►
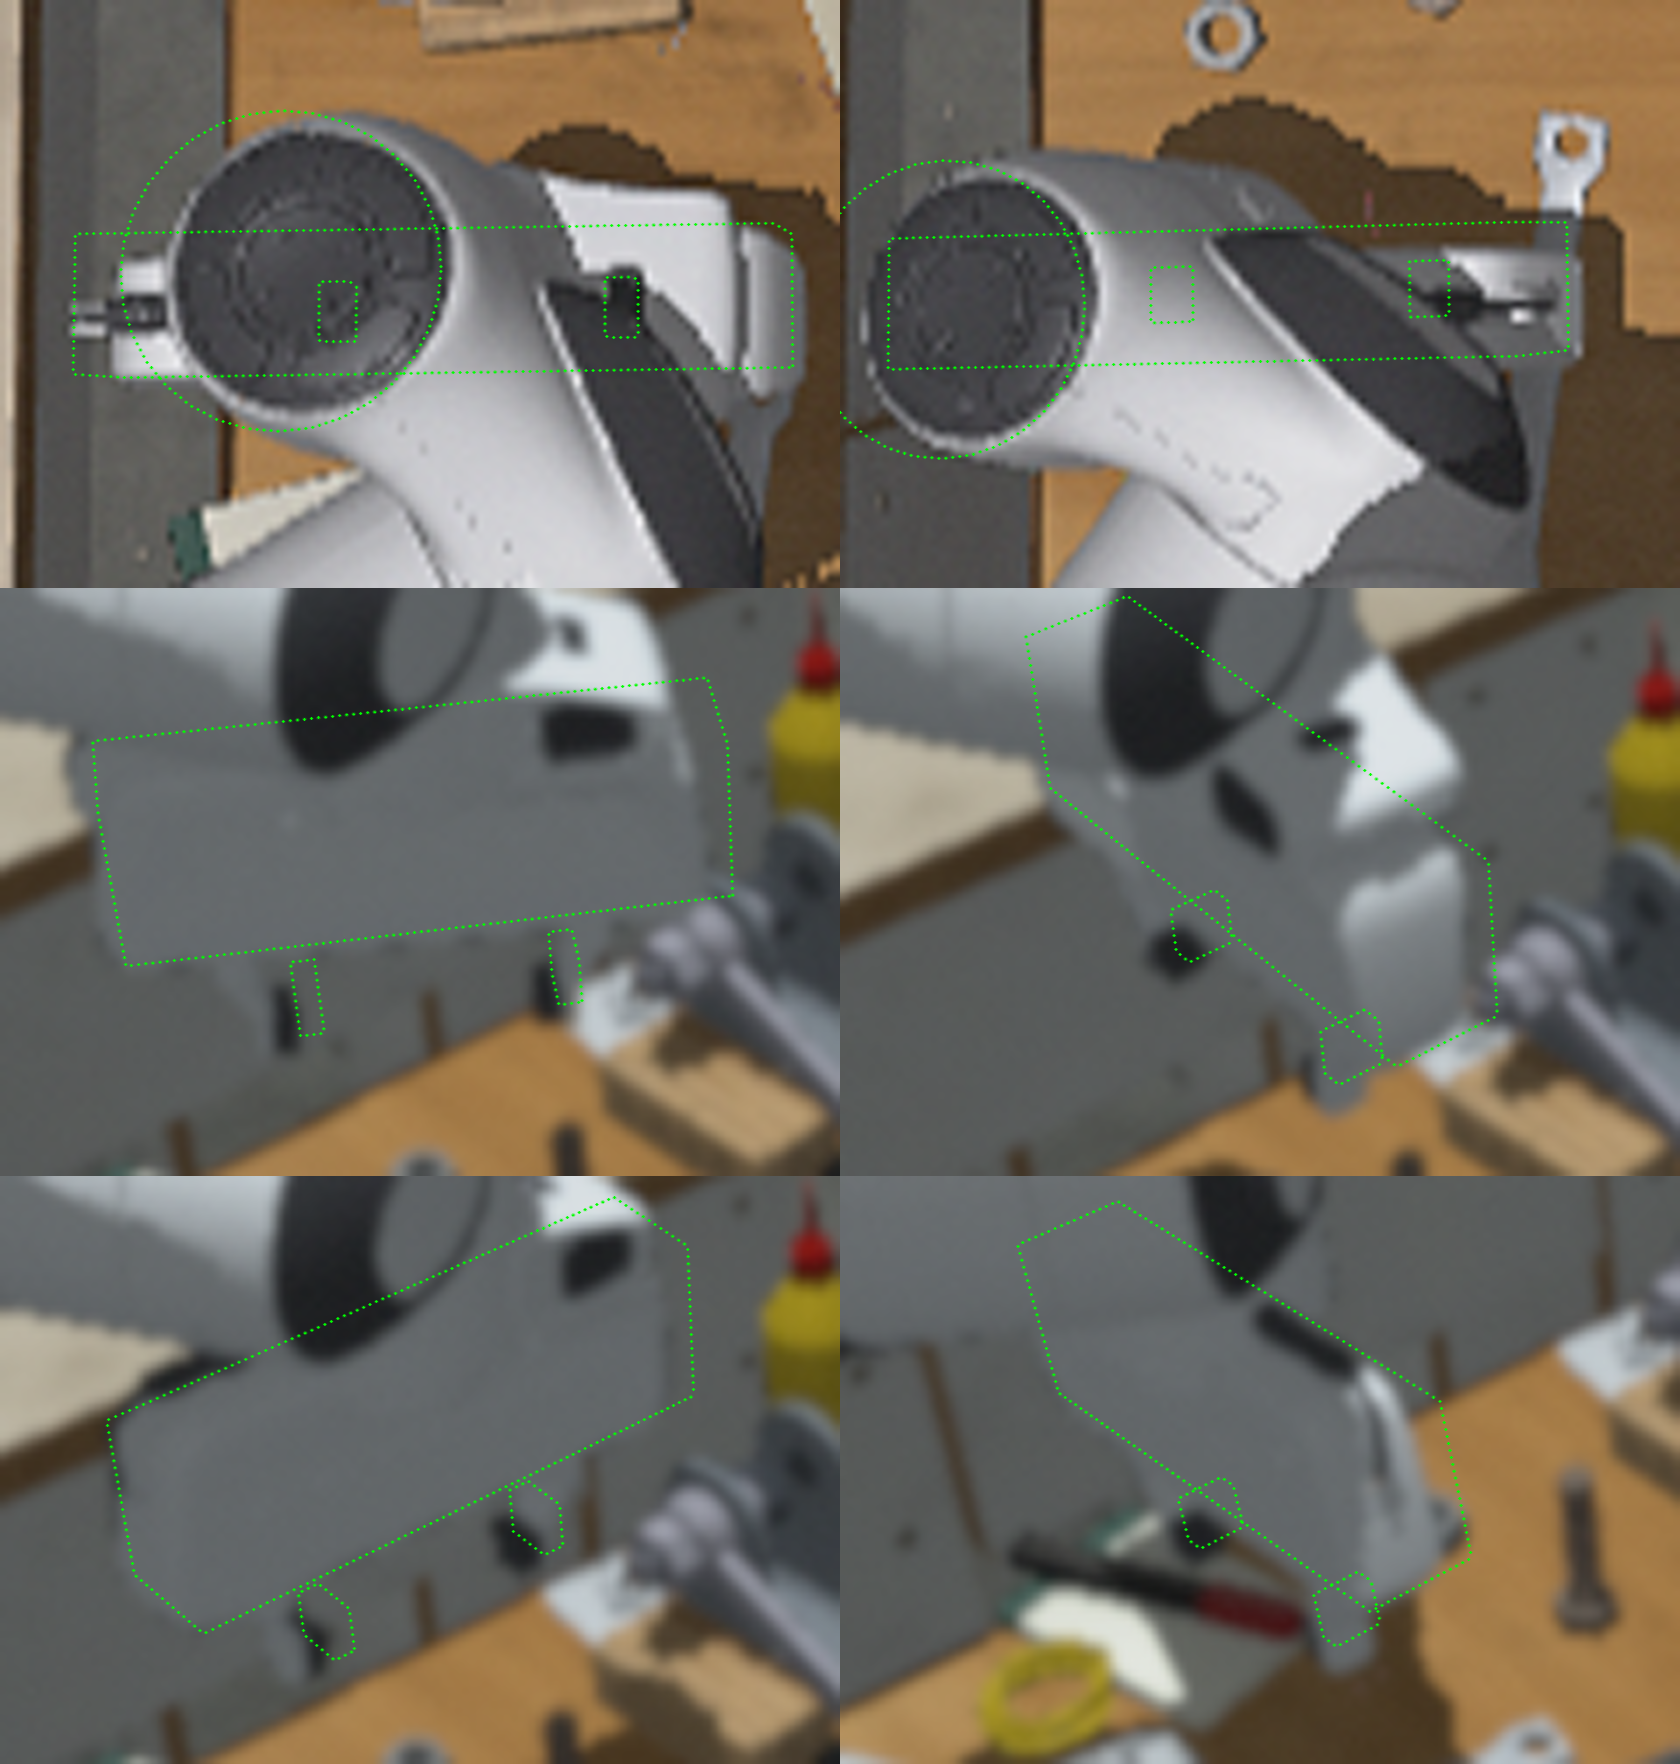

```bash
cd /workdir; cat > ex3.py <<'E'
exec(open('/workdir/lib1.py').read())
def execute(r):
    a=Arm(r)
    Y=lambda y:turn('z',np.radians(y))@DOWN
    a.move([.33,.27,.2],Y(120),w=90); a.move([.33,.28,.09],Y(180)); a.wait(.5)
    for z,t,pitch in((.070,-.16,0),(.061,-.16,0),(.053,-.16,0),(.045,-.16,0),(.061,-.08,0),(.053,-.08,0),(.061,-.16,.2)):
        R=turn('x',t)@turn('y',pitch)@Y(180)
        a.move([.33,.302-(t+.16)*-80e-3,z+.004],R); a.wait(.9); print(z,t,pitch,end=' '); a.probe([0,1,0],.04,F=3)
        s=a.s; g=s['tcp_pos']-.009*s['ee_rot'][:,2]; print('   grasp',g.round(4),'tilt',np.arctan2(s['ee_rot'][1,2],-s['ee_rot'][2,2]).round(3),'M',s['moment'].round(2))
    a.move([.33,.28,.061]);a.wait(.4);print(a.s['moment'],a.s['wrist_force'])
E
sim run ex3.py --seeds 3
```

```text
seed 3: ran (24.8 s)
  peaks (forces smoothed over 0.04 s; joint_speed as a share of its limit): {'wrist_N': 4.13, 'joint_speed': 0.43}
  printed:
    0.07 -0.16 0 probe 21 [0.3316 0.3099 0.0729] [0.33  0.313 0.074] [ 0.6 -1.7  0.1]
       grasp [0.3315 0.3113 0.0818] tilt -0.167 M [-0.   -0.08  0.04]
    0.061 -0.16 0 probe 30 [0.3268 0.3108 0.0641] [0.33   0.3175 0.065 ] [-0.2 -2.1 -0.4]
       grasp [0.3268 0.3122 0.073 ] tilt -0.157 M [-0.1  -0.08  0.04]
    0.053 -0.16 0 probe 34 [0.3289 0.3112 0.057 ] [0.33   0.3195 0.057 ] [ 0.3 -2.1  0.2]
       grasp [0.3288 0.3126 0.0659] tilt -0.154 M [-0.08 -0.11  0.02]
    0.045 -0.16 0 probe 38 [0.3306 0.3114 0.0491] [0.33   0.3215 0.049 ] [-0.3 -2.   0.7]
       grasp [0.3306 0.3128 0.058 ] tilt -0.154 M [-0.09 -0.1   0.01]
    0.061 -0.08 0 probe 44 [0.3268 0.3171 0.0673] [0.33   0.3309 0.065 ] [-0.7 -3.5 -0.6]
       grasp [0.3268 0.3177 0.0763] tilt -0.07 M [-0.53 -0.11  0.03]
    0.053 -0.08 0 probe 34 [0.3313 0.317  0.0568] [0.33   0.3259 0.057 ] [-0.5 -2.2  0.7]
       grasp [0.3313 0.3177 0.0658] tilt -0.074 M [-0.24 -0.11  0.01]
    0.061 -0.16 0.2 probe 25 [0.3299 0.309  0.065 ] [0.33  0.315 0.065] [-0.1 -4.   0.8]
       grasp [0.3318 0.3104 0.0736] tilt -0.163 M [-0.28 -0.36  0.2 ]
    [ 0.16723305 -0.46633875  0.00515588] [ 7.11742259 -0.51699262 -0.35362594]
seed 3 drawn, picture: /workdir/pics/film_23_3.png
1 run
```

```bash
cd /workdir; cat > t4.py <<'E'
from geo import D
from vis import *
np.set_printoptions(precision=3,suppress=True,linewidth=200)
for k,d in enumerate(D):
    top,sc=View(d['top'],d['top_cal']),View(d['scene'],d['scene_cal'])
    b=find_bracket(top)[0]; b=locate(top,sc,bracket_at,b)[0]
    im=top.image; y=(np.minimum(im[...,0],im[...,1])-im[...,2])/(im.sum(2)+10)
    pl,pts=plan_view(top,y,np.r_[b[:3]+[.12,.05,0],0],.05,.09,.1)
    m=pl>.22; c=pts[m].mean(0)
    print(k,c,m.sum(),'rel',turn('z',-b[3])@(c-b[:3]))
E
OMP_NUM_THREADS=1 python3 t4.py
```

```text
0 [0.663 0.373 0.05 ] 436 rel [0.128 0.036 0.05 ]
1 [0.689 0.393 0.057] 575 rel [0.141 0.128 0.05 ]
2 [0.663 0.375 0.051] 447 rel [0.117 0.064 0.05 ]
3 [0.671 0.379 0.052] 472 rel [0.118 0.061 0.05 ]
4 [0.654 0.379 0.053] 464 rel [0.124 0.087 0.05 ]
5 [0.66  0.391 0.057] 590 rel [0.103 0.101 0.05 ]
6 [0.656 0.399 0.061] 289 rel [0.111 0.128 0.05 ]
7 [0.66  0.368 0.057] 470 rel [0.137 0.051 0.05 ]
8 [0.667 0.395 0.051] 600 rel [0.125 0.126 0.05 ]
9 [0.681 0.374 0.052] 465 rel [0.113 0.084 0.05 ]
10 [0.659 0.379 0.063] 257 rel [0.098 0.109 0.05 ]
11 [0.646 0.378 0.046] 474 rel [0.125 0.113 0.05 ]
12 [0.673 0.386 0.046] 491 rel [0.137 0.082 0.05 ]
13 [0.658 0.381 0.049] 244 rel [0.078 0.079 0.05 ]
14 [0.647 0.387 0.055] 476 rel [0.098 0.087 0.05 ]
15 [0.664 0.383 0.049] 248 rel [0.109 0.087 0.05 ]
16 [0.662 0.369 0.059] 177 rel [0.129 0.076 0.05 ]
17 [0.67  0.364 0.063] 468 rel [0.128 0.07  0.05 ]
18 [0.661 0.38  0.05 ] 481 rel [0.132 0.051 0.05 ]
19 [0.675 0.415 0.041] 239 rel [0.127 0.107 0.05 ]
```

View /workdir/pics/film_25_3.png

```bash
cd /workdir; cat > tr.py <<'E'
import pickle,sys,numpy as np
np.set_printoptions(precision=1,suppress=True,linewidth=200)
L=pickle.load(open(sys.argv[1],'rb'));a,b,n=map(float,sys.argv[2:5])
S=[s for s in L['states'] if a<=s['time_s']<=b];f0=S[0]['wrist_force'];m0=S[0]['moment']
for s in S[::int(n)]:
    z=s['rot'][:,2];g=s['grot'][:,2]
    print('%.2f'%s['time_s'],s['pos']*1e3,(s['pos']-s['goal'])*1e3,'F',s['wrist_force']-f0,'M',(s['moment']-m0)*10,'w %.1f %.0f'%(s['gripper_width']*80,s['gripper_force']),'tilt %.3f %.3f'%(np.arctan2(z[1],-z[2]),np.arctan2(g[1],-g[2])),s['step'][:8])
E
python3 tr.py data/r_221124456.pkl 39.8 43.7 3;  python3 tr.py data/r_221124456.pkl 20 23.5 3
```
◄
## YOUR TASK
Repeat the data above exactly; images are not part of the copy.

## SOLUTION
```bash
cd /workdir; cat > ex3.py <<'E'
exec(open('/workdir/lib1.py').read())
def execute(r):
    a=Arm(r)
    Y=lambda y:turn('z',np.radians(y))@DOWN
    a.move([.33,.27,.2],Y(120),w=90); a.move([.33,.28,.09],Y(180)); a.wait(.5)
    for z,t,pitch in((.070,-.16,0),(.061,-.16,0),(.053,-.16,0),(.045,-.16,0),(.061,-.08,0),(.053,-.08,0),(.061,-.16,.2)):
        R=turn('x',t)@turn('y',pitch)@Y(180)
        a.move([.33,.302-(t+.16)*-80e-3,z+.004],R); a.wait(.9); print(z,t,pitch,end=' '); a.probe([0,1,0],.04,F=3)
        s=a.s; g=s['tcp_pos']-.009*s['ee_rot'][:,2]; print('   grasp',g.round(4),'tilt',np.arctan2(s['ee_rot'][1,2],-s['ee_rot'][2,2]).round(3),'M',s['moment'].round(2))
    a.move([.33,.28,.061]);a.wait(.4);print(a.s['moment'],a.s['wrist_force'])
E
sim run ex3.py --seeds 3
```

```text
seed 3: ran (24.8 s)
  peaks (forces smoothed over 0.04 s; joint_speed as a share of its limit): {'wrist_N': 4.13, 'joint_speed': 0.43}
  printed:
    0.07 -0.16 0 probe 21 [0.3316 0.3099 0.0729] [0.33  0.313 0.074] [ 0.6 -1.7  0.1]
       grasp [0.3315 0.3113 0.0818] tilt -0.167 M [-0.   -0.08  0.04]
    0.061 -0.16 0 probe 30 [0.3268 0.3108 0.0641] [0.33   0.3175 0.065 ] [-0.2 -2.1 -0.4]
       grasp [0.3268 0.3122 0.073 ] tilt -0.157 M [-0.1  -0.08  0.04]
    0.053 -0.16 0 probe 34 [0.3289 0.3112 0.057 ] [0.33   0.3195 0.057 ] [ 0.3 -2.1  0.2]
       grasp [0.3288 0.3126 0.0659] tilt -0.154 M [-0.08 -0.11  0.02]
    0.045 -0.16 0 probe 38 [0.3306 0.3114 0.0491] [0.33   0.3215 0.049 ] [-0.3 -2.   0.7]
       grasp [0.3306 0.3128 0.058 ] tilt -0.154 M [-0.09 -0.1   0.01]
    0.061 -0.08 0 probe 44 [0.3268 0.3171 0.0673] [0.33   0.3309 0.065 ] [-0.7 -3.5 -0.6]
       grasp [0.3268 0.3177 0.0763] tilt -0.07 M [-0.53 -0.11  0.03]
    0.053 -0.08 0 probe 34 [0.3313 0.317  0.0568] [0.33   0.3259 0.057 ] [-0.5 -2.2  0.7]
       grasp [0.3313 0.3177 0.0658] tilt -0.074 M [-0.24 -0.11  0.01]
    0.061 -0.16 0.2 probe 25 [0.3299 0.309  0.065 ] [0.33  0.315 0.065] [-0.1 -4.   0.8]
       grasp [0.3318 0.3104 0.0736] tilt -0.163 M [-0.28 -0.36  0.2 ]
    [ 0.16723305 -0.46633875  0.00515588] [ 7.11742259 -0.51699262 -0.35362594]
seed 3 drawn, picture: /workdir/pics/film_23_3.png
1 run
```

```bash
cd /workdir; cat > t4.py <<'E'
from geo import D
from vis import *
np.set_printoptions(precision=3,suppress=True,linewidth=200)
for k,d in enumerate(D):
    top,sc=View(d['top'],d['top_cal']),View(d['scene'],d['scene_cal'])
    b=find_bracket(top)[0]; b=locate(top,sc,bracket_at,b)[0]
    im=top.image; y=(np.minimum(im[...,0],im[...,1])-im[...,2])/(im.sum(2)+10)
    pl,pts=plan_view(top,y,np.r_[b[:3]+[.12,.05,0],0],.05,.09,.1)
    m=pl>.22; c=pts[m].mean(0)
    print(k,c,m.sum(),'rel',turn('z',-b[3])@(c-b[:3]))
E
OMP_NUM_THREADS=1 python3 t4.py
```

```text
0 [0.663 0.373 0.05 ] 436 rel [0.128 0.036 0.05 ]
1 [0.689 0.393 0.057] 575 rel [0.141 0.128 0.05 ]
2 [0.663 0.375 0.051] 447 rel [0.117 0.064 0.05 ]
3 [0.671 0.379 0.052] 472 rel [0.118 0.061 0.05 ]
4 [0.654 0.379 0.053] 464 rel [0.124 0.087 0.05 ]
5 [0.66  0.391 0.057] 590 rel [0.103 0.101 0.05 ]
6 [0.656 0.399 0.061] 289 rel [0.111 0.128 0.05 ]
7 [0.66  0.368 0.057] 470 rel [0.137 0.051 0.05 ]
8 [0.667 0.395 0.051] 600 rel [0.125 0.126 0.05 ]
9 [0.681 0.374 0.052] 465 rel [0.113 0.084 0.05 ]
10 [0.659 0.379 0.063] 257 rel [0.098 0.109 0.05 ]
11 [0.646 0.378 0.046] 474 rel [0.125 0.113 0.05 ]
12 [0.673 0.386 0.046] 491 rel [0.137 0.082 0.05 ]
13 [0.658 0.381 0.049] 244 rel [0.078 0.079 0.05 ]
14 [0.647 0.387 0.055] 476 rel [0.098 0.087 0.05 ]
15 [0.664 0.383 0.049] 248 rel [0.109 0.087 0.05 ]
16 [0.662 0.369 0.059] 177 rel [0.129 0.076 0.05 ]
17 [0.67  0.364 0.063] 468 rel [0.128 0.07  0.05 ]
18 [0.661 0.38  0.05 ] 481 rel [0.132 0.051 0.05 ]
19 [0.675 0.415 0.041] 239 rel [0.127 0.107 0.05 ]
```

View /workdir/pics/film_25_3.png

```bash
cd /workdir; cat > tr.py <<'E'
import pickle,sys,numpy as np
np.set_printoptions(precision=1,suppress=True,linewidth=200)
L=pickle.load(open(sys.argv[1],'rb'));a,b,n=map(float,sys.argv[2:5])
S=[s for s in L['states'] if a<=s['time_s']<=b];f0=S[0]['wrist_force'];m0=S[0]['moment']
for s in S[::int(n)]:
    z=s['rot'][:,2];g=s['grot'][:,2]
    print('%.2f'%s['time_s'],s['pos']*1e3,(s['pos']-s['goal'])*1e3,'F',s['wrist_force']-f0,'M',(s['moment']-m0)*10,'w %.1f %.0f'%(s['gripper_width']*80,s['gripper_force']),'tilt %.3f %.3f'%(np.arctan2(z[1],-z[2]),np.arctan2(g[1],-g[2])),s['step'][:8])
E
python3 tr.py data/r_221124456.pkl 39.8 43.7 3;  python3 tr.py data/r_221124456.pkl 20 23.5 3
```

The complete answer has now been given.